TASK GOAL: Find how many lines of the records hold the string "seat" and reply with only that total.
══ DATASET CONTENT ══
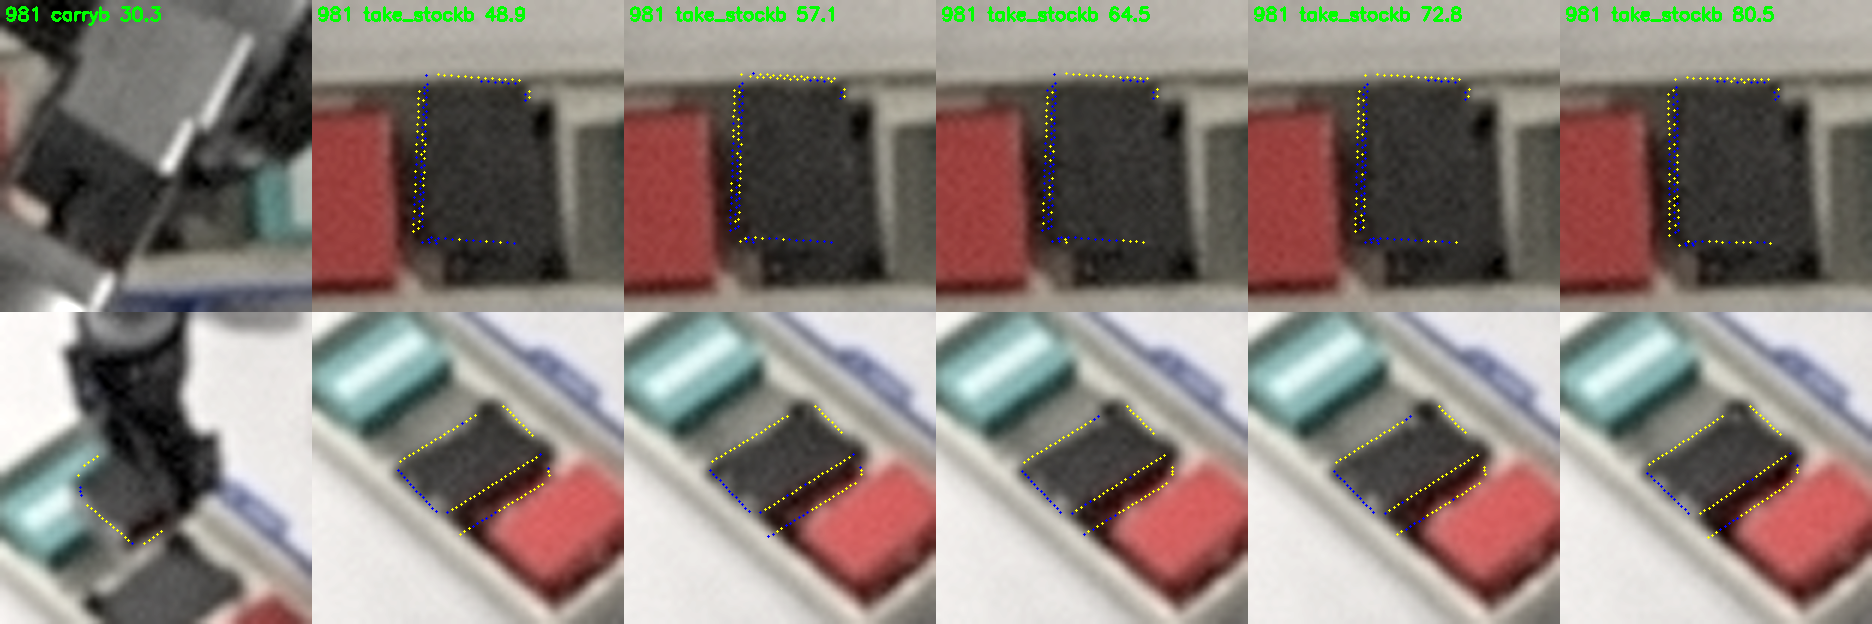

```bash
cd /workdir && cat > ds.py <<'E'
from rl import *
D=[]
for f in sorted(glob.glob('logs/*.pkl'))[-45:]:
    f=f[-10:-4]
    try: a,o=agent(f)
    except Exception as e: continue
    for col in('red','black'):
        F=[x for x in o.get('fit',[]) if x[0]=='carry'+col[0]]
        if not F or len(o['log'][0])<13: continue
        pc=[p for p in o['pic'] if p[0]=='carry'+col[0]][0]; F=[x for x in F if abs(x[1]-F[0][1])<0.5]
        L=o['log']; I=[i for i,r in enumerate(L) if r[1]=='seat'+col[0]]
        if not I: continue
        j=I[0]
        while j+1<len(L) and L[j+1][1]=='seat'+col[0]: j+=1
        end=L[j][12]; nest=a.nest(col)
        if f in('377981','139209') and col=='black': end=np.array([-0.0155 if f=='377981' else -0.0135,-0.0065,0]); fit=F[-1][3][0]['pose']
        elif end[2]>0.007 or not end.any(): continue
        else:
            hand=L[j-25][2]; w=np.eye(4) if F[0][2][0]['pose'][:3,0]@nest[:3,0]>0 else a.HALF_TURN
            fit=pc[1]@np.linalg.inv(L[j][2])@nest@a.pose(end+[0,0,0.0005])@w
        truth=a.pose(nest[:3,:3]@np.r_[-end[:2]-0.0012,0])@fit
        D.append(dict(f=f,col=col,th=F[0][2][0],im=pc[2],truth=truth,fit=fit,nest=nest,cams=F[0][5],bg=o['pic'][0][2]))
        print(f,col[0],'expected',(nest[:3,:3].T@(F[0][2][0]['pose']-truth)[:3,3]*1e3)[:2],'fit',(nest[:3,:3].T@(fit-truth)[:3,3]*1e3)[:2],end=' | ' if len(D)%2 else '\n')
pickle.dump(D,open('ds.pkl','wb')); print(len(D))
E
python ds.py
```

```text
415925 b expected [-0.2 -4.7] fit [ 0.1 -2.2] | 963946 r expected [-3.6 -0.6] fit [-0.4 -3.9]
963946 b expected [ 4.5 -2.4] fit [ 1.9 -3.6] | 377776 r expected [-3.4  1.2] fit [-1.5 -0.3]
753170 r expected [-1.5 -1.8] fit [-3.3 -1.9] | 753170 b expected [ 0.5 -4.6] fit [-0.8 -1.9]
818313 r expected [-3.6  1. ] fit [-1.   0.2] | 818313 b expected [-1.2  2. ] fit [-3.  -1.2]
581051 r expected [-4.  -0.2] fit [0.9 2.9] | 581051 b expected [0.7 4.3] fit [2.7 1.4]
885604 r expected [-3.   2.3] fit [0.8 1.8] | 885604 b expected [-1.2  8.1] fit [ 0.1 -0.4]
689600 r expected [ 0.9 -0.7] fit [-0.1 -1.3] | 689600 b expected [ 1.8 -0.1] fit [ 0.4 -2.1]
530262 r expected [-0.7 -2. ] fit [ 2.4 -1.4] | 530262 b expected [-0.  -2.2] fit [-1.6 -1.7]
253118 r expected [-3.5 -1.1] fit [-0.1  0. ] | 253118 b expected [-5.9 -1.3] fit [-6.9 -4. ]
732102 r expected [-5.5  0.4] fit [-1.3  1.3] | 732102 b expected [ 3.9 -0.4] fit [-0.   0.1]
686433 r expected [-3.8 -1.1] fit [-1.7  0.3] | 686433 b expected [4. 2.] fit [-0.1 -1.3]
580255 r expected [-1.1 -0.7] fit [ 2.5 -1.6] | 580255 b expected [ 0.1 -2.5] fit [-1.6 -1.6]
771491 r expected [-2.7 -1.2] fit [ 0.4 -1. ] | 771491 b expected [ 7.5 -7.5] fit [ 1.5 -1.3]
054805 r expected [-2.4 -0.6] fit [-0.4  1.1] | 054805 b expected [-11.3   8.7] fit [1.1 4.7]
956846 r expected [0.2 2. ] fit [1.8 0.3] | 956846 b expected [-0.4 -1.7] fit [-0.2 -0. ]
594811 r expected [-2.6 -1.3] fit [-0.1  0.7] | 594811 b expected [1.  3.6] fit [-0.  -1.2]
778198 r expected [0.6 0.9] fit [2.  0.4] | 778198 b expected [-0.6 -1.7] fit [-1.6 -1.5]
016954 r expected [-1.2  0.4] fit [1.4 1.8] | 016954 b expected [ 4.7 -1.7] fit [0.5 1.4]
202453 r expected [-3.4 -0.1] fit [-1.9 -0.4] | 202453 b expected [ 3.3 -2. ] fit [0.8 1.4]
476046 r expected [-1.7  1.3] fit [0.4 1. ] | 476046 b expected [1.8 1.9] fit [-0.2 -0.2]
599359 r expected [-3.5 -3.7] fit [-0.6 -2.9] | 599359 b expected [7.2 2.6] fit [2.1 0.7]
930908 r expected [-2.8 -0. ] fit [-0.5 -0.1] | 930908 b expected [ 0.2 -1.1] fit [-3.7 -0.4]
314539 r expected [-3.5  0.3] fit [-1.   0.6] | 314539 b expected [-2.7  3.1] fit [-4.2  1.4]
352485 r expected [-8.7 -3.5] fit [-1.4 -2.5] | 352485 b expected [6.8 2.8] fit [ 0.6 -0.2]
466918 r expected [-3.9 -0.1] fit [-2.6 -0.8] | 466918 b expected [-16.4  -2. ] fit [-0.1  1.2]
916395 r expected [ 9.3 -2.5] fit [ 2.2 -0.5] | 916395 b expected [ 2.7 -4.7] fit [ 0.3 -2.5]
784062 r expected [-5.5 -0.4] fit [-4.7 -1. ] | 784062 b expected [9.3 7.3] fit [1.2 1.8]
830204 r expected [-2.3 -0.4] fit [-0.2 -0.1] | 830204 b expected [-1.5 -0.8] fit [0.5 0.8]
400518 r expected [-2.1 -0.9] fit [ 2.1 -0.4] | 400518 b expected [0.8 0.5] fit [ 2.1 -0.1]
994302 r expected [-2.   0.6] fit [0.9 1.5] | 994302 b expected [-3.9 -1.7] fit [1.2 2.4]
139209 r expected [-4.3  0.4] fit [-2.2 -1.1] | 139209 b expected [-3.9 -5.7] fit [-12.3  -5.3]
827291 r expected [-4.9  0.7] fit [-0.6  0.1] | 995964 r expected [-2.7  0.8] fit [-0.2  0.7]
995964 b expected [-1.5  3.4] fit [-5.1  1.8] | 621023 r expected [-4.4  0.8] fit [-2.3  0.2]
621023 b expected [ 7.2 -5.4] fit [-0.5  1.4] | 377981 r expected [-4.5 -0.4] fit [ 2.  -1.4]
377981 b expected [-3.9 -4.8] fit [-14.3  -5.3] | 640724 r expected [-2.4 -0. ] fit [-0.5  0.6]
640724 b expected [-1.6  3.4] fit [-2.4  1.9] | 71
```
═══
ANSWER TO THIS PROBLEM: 2